The FCA has published proposals to strengthen its financial promotion rules for high-risk investments, to help retail investors make more effective decisions.
A discussion paper from the regulator seeks views on three areas where changes could be made to address harm to consumers from investing in inappropriate high-risk investments.
These three areas of focus are the classification of high-risk investments, the segmentation of the high-risk investment market and the responsibilities of firms which approve financial promotions.
The FCA indicated the feedback to its proposals will help shape the rules it plans to consult on later this year, to ensure they are feasible for firms to implement.
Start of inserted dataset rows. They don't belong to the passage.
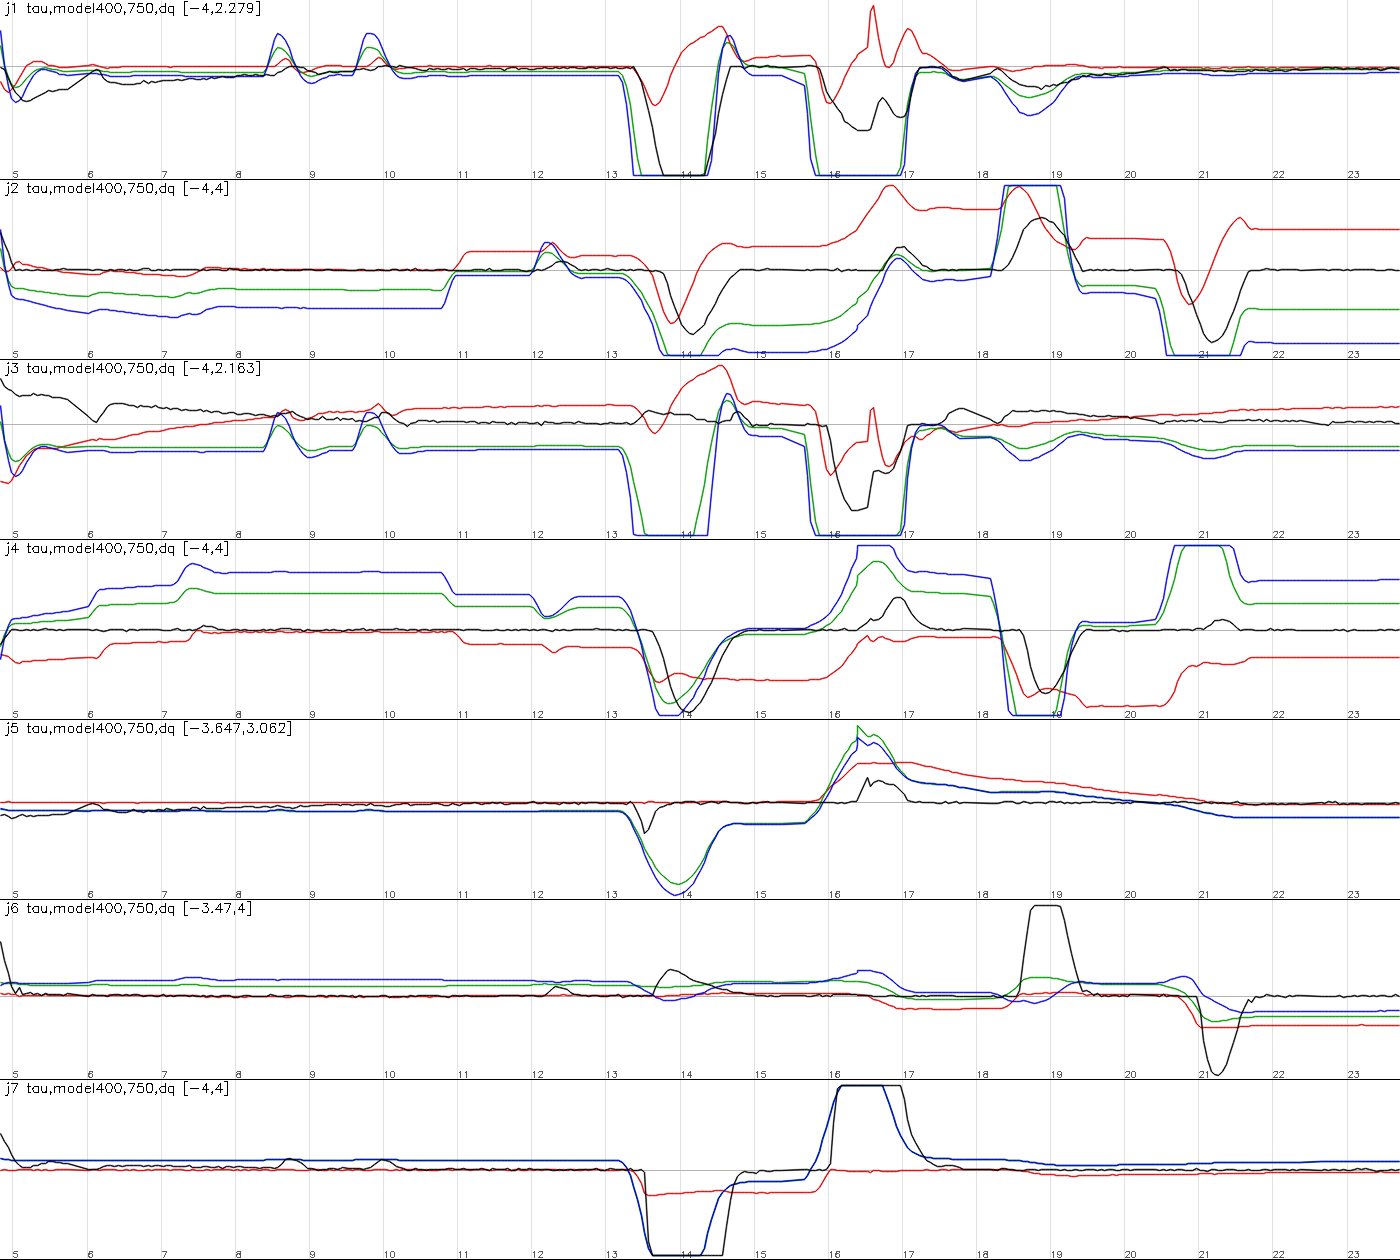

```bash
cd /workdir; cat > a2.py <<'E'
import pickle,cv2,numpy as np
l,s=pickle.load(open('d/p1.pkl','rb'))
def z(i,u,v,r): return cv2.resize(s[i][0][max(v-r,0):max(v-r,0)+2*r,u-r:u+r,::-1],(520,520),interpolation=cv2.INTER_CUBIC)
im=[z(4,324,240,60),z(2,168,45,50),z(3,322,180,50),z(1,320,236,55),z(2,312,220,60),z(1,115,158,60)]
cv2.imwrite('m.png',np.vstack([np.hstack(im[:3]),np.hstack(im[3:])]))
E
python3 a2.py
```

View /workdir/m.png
FCA executive director, consumers and competition, Sheldon Mills, suggested the regulator is “concerned” that consumers are too often investing in high-risk investments they don’t understand, which could lead to “significant and unexpected losses”.
“We have already taken action by banning the mass-marketing of speculative mini-bonds,” Mills said.
“We continue to address harm in this market through our ongoing supervisory and enforcement action but recognise more needs to be done. Our latest proposals would further reduce the risk of people taking on inappropriate, high-risk investments that don’t meet their needs.”
Recent research commissioned by the FCA on self-directed investors identified a growing trend of retail investors choosing to invest in inappropriate high-risk investments that do not meet their savings goals and investment needs.
These findings revealed found that over four in 10 (45%) did not view “losing some money” as a potential risk of investing.
Commenting on the FCA plans, OpenMoney co-founder, Anthony Morrow, called the promotion of high-risk investments an area that “desperately needs regulatory attention”.
“Too many people are being lured into investing in products which could lose them significant sums of money by promotions that talk up the possible returns without explaining any of the risks,” Morrow commented.
“And if things don’t work out as expected, because you’ve ticked a box agreeing that you’re a high-risk investor, you have no come back against the provider. This simply isn’t good enough.
“There needs to be much stronger checks on whether these sophisticated investments are appropriate for an individual – in most cases they won’t be. To give the investor some protection if things go wrong, I think high-risk investments should only be sold where there has been a formal assessment, with the firm involved taking regulatory responsibility for the investment being suitable.”